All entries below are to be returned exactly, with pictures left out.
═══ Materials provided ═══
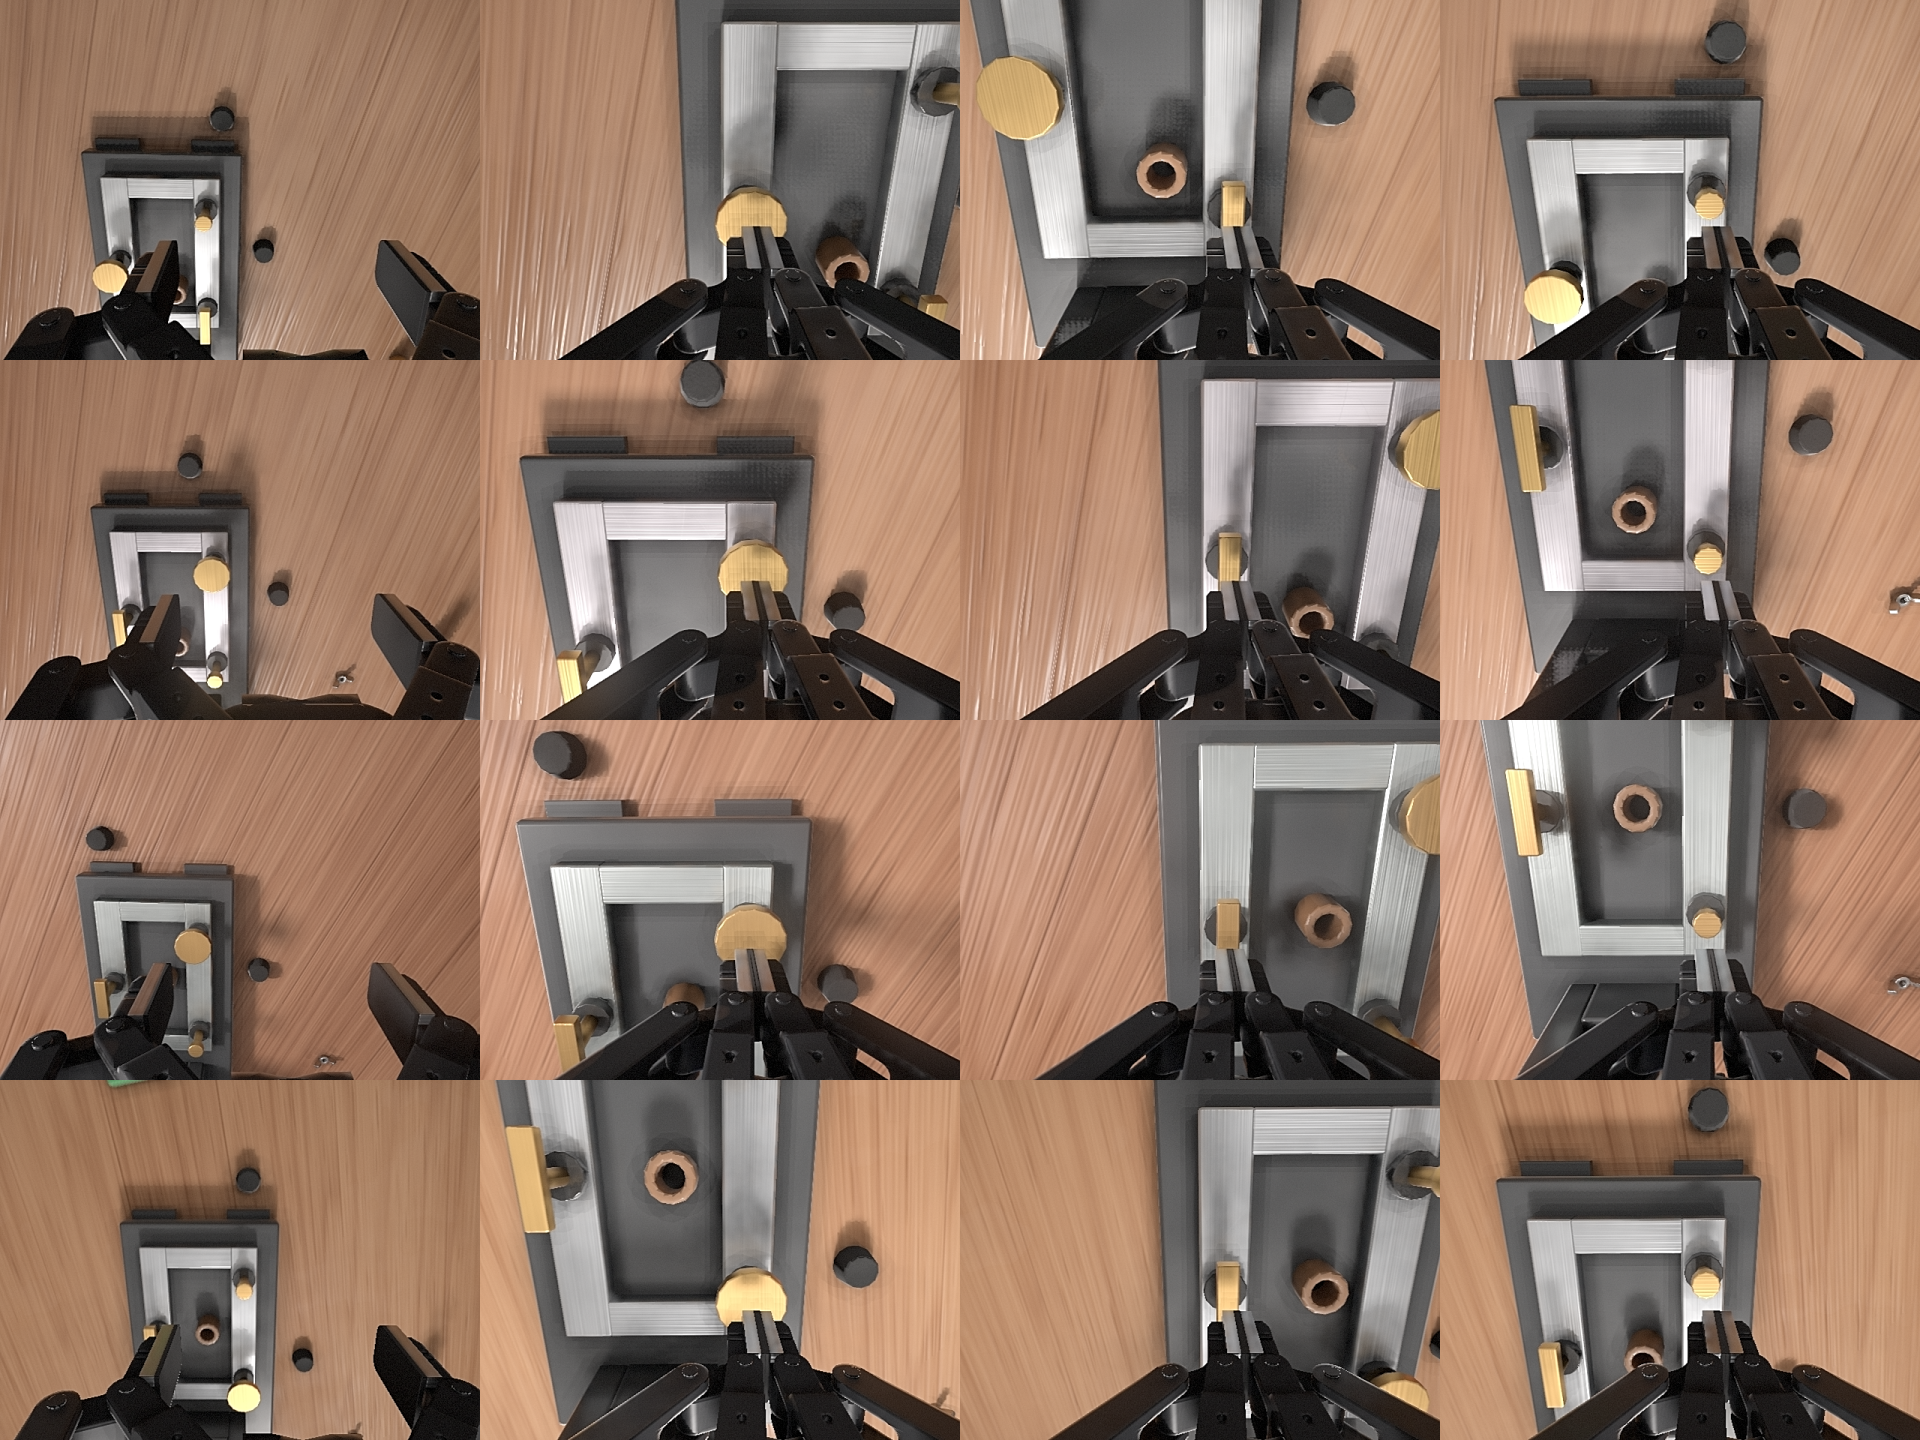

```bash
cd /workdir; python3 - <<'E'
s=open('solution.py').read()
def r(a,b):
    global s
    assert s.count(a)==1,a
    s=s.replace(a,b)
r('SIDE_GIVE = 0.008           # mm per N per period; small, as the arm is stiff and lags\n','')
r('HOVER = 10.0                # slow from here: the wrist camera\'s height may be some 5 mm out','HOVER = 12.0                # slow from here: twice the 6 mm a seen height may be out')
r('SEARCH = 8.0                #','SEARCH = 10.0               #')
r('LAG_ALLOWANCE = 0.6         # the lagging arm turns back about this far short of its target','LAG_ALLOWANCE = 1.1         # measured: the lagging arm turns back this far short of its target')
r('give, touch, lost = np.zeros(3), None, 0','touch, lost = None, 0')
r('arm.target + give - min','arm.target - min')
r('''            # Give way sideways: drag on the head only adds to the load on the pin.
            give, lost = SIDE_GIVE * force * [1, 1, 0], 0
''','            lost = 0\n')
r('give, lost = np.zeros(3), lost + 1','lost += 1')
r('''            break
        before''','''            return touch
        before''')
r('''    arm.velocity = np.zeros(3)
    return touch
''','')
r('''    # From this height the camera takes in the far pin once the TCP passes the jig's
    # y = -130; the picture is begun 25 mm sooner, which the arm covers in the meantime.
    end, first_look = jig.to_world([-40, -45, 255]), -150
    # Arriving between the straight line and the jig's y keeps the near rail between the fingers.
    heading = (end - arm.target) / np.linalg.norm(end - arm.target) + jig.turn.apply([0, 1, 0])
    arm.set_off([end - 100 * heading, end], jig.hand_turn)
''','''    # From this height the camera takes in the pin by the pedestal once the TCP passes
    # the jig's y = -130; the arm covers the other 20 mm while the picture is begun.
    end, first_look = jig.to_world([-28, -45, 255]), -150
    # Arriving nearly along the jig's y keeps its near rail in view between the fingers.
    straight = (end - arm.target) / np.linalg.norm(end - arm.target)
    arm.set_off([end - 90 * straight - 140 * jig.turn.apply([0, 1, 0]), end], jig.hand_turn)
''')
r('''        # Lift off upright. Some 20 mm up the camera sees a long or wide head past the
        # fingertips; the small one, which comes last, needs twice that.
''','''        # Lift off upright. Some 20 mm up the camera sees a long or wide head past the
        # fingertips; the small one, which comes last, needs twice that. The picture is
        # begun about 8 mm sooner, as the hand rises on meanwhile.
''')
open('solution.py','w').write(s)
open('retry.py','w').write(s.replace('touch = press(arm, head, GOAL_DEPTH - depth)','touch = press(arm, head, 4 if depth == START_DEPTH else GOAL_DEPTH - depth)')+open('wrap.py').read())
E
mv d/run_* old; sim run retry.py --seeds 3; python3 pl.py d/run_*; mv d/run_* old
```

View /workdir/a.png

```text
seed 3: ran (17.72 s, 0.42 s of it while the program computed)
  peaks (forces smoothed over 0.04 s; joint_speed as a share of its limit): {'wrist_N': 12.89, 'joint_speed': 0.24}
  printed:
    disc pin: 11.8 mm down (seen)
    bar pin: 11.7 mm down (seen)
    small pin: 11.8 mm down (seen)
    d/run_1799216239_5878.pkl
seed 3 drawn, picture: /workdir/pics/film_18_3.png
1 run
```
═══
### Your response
```bash
cd /workdir; python3 - <<'E'
s=open('solution.py').read()
def r(a,b):
    global s
    assert s.count(a)==1,a
    s=s.replace(a,b)
r('SIDE_GIVE = 0.008           # mm per N per period; small, as the arm is stiff and lags\n','')
r('HOVER = 10.0                # slow from here: the wrist camera\'s height may be some 5 mm out','HOVER = 12.0                # slow from here: twice the 6 mm a seen height may be out')
r('SEARCH = 8.0                #','SEARCH = 10.0               #')
r('LAG_ALLOWANCE = 0.6         # the lagging arm turns back about this far short of its target','LAG_ALLOWANCE = 1.1         # measured: the lagging arm turns back this far short of its target')
r('give, touch, lost = np.zeros(3), None, 0','touch, lost = None, 0')
r('arm.target + give - min','arm.target - min')
r('''            # Give way sideways: drag on the head only adds to the load on the pin.
            give, lost = SIDE_GIVE * force * [1, 1, 0], 0
''','            lost = 0\n')
r('give, lost = np.zeros(3), lost + 1','lost += 1')
r('''            break
        before''','''            return touch
        before''')
r('''    arm.velocity = np.zeros(3)
    return touch
''','')
r('''    # From this height the camera takes in the far pin once the TCP passes the jig's
    # y = -130; the picture is begun 25 mm sooner, which the arm covers in the meantime.
    end, first_look = jig.to_world([-40, -45, 255]), -150
    # Arriving between the straight line and the jig's y keeps the near rail between the fingers.
    heading = (end - arm.target) / np.linalg.norm(end - arm.target) + jig.turn.apply([0, 1, 0])
    arm.set_off([end - 100 * heading, end], jig.hand_turn)
''','''    # From this height the camera takes in the pin by the pedestal once the TCP passes
    # the jig's y = -130; the arm covers the other 20 mm while the picture is begun.
    end, first_look = jig.to_world([-28, -45, 255]), -150
    # Arriving nearly along the jig's y keeps its near rail in view between the fingers.
    straight = (end - arm.target) / np.linalg.norm(end - arm.target)
    arm.set_off([end - 90 * straight - 140 * jig.turn.apply([0, 1, 0]), end], jig.hand_turn)
''')
r('''        # Lift off upright. Some 20 mm up the camera sees a long or wide head past the
        # fingertips; the small one, which comes last, needs twice that.
''','''        # Lift off upright. Some 20 mm up the camera sees a long or wide head past the
        # fingertips; the small one, which comes last, needs twice that. The picture is
        # begun about 8 mm sooner, as the hand rises on meanwhile.
''')
open('solution.py','w').write(s)
open('retry.py','w').write(s.replace('touch = press(arm, head, GOAL_DEPTH - depth)','touch = press(arm, head, 4 if depth == START_DEPTH else GOAL_DEPTH - depth)')+open('wrap.py').read())
E
mv d/run_* old; sim run retry.py --seeds 3; python3 pl.py d/run_*; mv d/run_* old
```

View /workdir/a.png

```text
seed 3: ran (17.72 s, 0.42 s of it while the program computed)
  peaks (forces smoothed over 0.04 s; joint_speed as a share of its limit): {'wrist_N': 12.89, 'joint_speed': 0.24}
  printed:
    disc pin: 11.8 mm down (seen)
    bar pin: 11.7 mm down (seen)
    small pin: 11.8 mm down (seen)
    d/run_1799216239_5878.pkl
seed 3 drawn, picture: /workdir/pics/film_18_3.png
1 run
```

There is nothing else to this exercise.